HI Konstantin,

Seems like I could not explain what exactly I was trying to show. A reference implementation of the PageContextImpl is attached, and I tested this with one of our in-house web application.
The point is  

1) Spec says that a session variable needs to be present: but this creates a  problem for the web applications, as a simple attack to a web application can force creation of dummy sessions, filling the memory. Most of the applications are using some sort of persistent session management, which is another problem, as this increases the processing time , for these dummy sessions.

2) Most of the applications do not use the session inside the jsp , so why to create a new session  , before it is needed ?? Maybe we can name the definition LAZY_SESSION_CREATION ?? 

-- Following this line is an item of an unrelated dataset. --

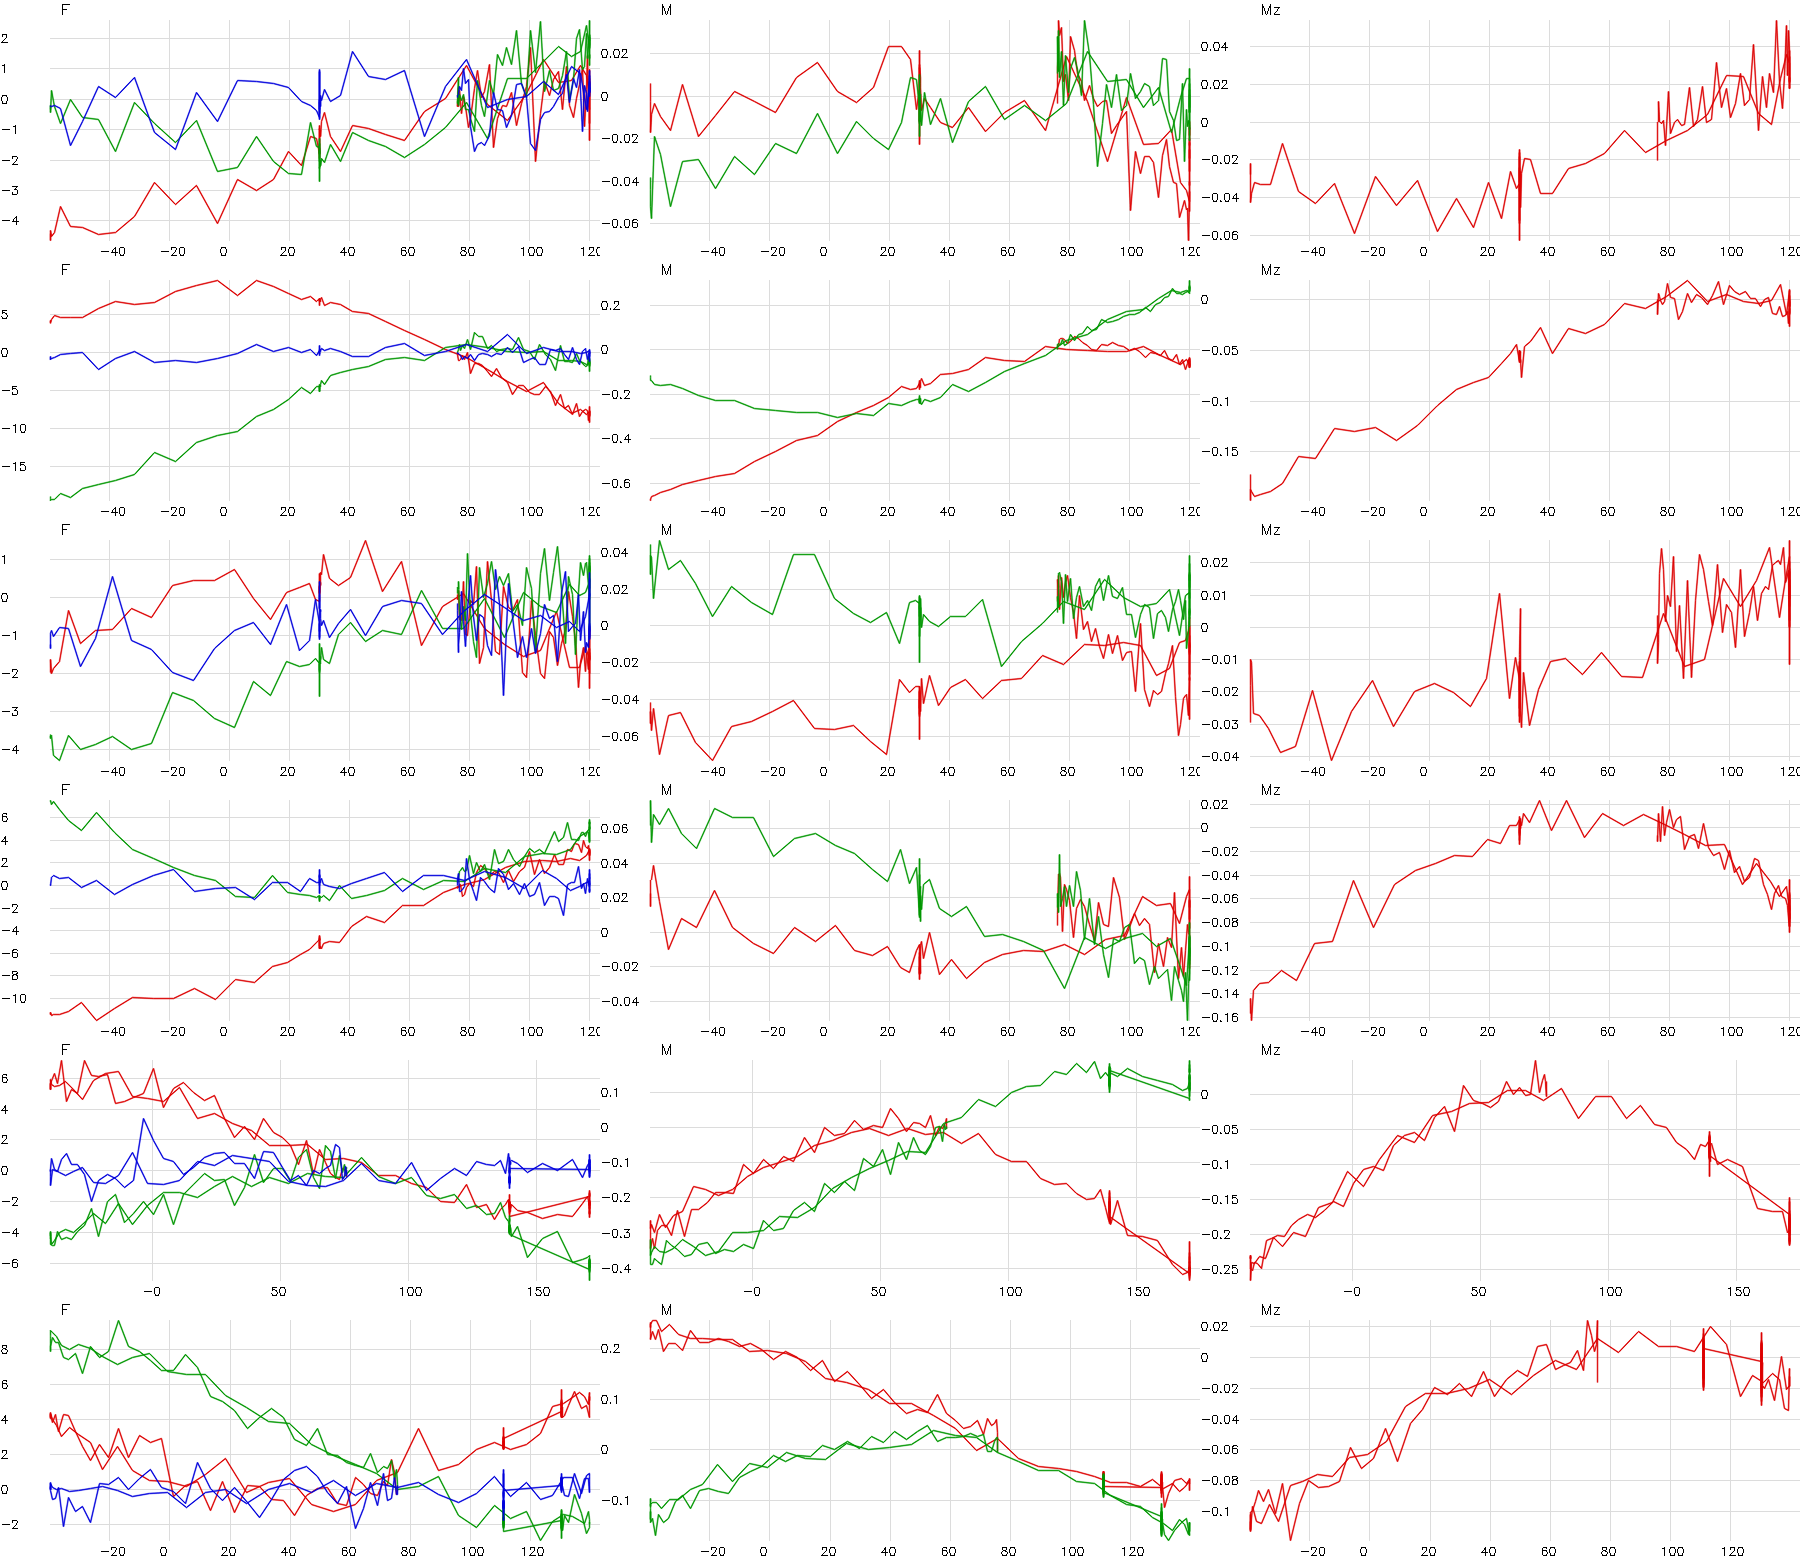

3) Most of the applications , do not create a session in the jsp, the session is created  at the servlet level, and just checked for attribute presence at the jsp level.

My point is to reduce the number of "useless created sessions",  the same problem was described at http://www.tomcatexpert.com/blog/2011/05/18/crawler-session-manager-valve , showing a simple solution, but this solution does not solve the real problem.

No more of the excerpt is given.